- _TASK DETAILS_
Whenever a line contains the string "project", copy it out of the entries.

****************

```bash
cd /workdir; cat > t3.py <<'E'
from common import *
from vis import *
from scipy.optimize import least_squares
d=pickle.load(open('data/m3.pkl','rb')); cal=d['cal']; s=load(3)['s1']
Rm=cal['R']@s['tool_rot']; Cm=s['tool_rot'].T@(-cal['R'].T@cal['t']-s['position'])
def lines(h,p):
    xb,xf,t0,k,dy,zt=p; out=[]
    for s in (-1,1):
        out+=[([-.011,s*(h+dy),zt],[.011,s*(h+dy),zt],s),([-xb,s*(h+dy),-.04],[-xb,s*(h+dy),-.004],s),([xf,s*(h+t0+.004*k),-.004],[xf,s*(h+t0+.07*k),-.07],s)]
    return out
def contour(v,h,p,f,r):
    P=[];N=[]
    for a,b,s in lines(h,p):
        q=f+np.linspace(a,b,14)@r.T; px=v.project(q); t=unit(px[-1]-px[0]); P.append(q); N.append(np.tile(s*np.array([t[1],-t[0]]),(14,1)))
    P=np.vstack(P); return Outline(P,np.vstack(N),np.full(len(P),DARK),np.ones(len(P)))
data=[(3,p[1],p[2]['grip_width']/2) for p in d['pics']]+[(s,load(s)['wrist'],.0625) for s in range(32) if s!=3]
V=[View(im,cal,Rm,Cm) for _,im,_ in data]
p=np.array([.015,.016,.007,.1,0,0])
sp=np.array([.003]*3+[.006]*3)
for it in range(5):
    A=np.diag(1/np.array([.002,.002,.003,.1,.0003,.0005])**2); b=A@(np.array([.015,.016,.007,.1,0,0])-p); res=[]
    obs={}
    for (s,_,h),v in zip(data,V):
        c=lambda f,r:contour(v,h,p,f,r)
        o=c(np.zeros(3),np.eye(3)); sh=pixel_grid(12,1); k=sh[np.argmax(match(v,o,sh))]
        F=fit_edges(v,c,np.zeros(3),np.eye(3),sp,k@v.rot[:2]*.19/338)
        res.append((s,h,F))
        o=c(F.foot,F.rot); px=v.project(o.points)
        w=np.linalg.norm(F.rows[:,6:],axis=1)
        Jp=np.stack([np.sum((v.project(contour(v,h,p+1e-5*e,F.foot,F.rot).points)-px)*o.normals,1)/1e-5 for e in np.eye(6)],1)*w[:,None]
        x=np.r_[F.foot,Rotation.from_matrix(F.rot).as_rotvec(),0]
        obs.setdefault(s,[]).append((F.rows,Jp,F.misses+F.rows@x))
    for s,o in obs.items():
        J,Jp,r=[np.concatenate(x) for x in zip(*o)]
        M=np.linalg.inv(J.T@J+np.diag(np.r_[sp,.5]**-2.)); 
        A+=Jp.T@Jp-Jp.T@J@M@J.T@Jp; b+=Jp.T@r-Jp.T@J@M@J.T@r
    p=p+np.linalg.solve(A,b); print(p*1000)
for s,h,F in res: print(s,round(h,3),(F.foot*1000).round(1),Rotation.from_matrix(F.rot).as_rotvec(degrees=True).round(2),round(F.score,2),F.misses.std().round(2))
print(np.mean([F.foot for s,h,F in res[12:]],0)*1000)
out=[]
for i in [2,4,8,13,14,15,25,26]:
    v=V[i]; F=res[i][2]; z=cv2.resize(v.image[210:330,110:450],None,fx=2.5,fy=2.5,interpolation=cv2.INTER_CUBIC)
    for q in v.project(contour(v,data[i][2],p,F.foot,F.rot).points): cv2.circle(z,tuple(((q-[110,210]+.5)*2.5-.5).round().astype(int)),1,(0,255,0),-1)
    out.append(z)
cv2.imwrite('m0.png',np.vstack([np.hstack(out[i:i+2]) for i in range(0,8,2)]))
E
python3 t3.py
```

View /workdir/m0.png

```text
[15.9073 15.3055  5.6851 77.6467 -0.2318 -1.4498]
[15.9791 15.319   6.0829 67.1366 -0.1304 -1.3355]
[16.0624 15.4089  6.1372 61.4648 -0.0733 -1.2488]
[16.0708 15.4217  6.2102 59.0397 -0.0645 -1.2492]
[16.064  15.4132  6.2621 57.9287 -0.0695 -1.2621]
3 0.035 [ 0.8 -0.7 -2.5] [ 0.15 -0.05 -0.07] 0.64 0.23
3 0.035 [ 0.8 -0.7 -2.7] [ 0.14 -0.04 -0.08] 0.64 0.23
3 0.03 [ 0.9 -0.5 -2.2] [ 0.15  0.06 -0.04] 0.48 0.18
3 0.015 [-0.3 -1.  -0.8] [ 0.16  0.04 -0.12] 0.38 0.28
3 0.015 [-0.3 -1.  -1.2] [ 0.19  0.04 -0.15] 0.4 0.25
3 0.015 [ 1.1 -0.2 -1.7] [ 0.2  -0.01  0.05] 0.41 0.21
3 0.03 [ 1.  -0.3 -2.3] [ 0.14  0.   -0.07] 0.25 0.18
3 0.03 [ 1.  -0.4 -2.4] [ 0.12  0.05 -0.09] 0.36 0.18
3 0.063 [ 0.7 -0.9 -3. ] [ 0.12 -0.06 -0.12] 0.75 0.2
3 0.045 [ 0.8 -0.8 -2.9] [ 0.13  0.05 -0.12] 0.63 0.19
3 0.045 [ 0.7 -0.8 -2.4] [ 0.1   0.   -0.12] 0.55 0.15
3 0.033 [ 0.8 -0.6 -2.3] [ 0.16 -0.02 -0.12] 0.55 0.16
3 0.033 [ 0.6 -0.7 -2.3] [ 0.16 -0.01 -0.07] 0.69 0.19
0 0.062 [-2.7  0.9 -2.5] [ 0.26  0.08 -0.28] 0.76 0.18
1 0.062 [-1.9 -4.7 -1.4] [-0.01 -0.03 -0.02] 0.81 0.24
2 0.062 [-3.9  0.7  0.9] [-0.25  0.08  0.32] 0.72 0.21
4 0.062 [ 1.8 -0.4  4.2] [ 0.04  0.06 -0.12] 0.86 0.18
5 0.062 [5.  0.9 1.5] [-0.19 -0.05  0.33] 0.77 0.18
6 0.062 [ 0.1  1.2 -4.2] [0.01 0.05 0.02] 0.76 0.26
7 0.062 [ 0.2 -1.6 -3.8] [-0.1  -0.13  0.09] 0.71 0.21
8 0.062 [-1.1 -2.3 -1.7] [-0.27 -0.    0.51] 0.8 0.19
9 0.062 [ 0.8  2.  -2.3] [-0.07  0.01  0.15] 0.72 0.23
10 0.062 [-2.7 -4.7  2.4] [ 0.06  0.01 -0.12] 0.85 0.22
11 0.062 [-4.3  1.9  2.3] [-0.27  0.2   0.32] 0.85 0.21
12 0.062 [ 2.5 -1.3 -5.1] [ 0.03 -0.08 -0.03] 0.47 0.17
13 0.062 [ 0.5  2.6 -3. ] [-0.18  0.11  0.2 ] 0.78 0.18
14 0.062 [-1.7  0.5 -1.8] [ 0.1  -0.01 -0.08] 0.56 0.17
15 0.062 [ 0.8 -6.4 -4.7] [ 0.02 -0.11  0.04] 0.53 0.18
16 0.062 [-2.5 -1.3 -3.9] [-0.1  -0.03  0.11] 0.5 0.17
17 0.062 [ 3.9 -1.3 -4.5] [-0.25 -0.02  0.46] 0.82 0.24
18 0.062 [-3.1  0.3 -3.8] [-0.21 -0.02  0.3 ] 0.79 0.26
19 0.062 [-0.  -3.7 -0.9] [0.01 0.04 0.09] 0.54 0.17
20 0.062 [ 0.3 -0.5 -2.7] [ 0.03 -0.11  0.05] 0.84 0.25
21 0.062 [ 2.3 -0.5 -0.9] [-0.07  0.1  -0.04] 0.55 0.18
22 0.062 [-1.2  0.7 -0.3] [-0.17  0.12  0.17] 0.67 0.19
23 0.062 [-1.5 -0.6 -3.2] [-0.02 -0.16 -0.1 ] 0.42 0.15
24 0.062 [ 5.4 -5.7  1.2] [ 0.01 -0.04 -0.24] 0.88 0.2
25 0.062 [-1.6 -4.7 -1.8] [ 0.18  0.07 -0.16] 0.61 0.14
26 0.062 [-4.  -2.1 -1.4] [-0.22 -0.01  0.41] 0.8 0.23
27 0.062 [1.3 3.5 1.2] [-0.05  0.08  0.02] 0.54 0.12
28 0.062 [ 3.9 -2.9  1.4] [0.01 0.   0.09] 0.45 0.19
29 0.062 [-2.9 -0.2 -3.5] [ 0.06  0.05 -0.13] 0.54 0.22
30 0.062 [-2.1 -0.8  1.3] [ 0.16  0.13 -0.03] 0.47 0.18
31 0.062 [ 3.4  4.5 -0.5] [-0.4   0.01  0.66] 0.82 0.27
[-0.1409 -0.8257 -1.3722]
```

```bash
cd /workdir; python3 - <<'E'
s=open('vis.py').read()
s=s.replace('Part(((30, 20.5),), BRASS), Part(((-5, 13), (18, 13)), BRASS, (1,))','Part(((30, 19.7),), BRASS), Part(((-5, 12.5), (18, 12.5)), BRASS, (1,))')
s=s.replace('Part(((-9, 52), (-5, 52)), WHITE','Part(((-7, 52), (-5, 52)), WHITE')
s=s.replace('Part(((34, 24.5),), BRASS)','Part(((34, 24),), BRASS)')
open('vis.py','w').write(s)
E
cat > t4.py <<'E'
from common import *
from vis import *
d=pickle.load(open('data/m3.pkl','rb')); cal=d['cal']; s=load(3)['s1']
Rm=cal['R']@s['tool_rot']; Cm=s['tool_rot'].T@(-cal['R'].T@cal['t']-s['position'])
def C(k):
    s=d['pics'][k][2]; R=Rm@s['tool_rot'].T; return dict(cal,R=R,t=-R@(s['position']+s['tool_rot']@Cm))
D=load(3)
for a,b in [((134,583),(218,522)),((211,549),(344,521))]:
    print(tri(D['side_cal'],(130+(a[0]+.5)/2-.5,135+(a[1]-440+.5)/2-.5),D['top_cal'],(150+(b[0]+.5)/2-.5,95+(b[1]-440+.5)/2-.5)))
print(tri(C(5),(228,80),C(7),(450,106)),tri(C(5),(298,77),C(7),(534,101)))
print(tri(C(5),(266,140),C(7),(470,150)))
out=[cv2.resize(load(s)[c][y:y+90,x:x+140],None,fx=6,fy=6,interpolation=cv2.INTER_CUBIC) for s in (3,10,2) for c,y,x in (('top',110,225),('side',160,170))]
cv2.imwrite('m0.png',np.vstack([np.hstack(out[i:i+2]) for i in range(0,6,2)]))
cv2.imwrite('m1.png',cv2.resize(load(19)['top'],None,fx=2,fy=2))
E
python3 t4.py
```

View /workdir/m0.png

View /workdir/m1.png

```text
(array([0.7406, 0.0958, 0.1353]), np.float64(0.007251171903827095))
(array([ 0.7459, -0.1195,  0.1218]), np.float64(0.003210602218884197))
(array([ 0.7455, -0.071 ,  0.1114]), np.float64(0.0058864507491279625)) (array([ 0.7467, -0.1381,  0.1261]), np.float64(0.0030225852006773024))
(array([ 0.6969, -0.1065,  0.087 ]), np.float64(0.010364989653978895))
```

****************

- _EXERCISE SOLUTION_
        q=f+np.linspace(a,b,14)@r.T; px=v.project(q); t=unit(px[-1]-px[0]); P.append(q); N.append(np.tile(s*np.array([t[1],-t[0]]),(14,1)))
        o=c(F.foot,F.rot); px=v.project(o.points)
        Jp=np.stack([np.sum((v.project(contour(v,h,p+1e-5*e,F.foot,F.rot).points)-px)*o.normals,1)/1e-5 for e in np.eye(6)],1)*w[:,None]
    for q in v.project(contour(v,data[i][2],p,F.foot,F.rot).points): cv2.circle(z,tuple(((q-[110,210]+.5)*2.5-.5).round().astype(int)),1,(0,255,0),-1)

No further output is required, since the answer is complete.